Eighth successive quarter of revenue growth for 888
B2C growth continues across poker and casino, while the group's "emerging offering" records a strong Q3.

Continued market-defying poker growth helped 888 to an eighth successive quarter of increased revenues year-on-year, the operator has announced in its key performance indicators for the three months ended 30 September.
The vertical experienced growth of 21% to US$22m, compared to $18m for the corresponding period in 2011, with its improved poker software continuing to bear fruit following its release last year, and on a like-for-like basis (discounting certain poker elements reclassified from B2B to B2C) growth still amounted to 11% year-on-year.
Casino revenues of $38m were up 2% compared to Q3 2011 while income from the operator’s emerging offering (including its live dealer casino) rose 27% to $7m. However, revenues from B2B arm Dragonfish fell by 2% year-on-year, meaning overall group revenues reached $92m, a 7% year-on-year increase.
With average fourth-quarter daily revenues also up 7% year-on-year, chief executive Brian Mattingley said: “We now expect our EBITDA for the full year to be significantly ahead of current market expectations.”

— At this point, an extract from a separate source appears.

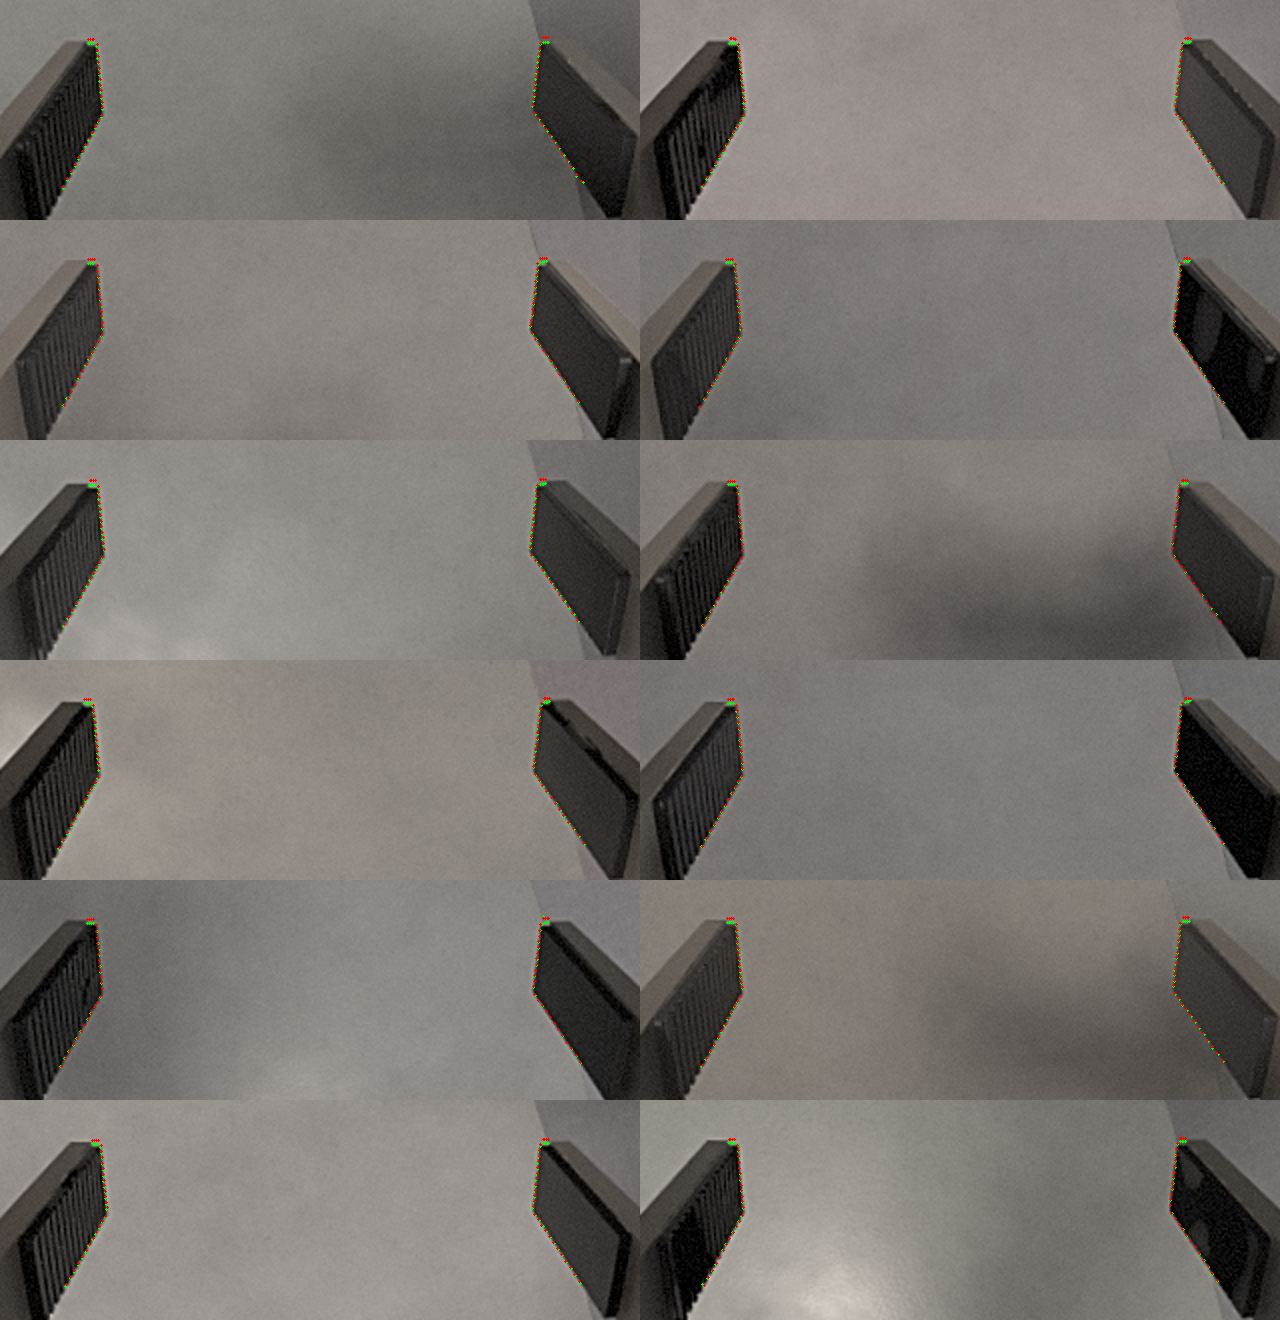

Mattingley also noted that activities in Spain are “Outperforming our expectations” with the operator second in the liquidity rankings behind PokerStars for dot.es poker. Analyst Ivor Jones of Numis noted that “The strength of poker revenues more than making up for declines in casino wrought by regulation.”
First-half numbers revealed that Spanish poker revenues had doubled since the shift from dot.com to dot.es in June, one of the contributing factors in 888 recording 21% H1 revenue growth which prompted the board to restore its dividend in August.
Jones, who retained his firm’s ‘Buy’ recommendation and upgraded its FY EBITDA forecast by 12% to $65m, also noted that “Italy has also done better than expected and the Olympics and Paralympics did not draw away customers in the way they might have done.”
Meanwhile, Nick Batram of Peel Hunt upgraded his firm’s recommendation from ‘Hold’ to ‘Buy’, saying: “The group has moved beyond recovery stage and is now benefiting from underlying economies of scale, with the potential for further margin growth.”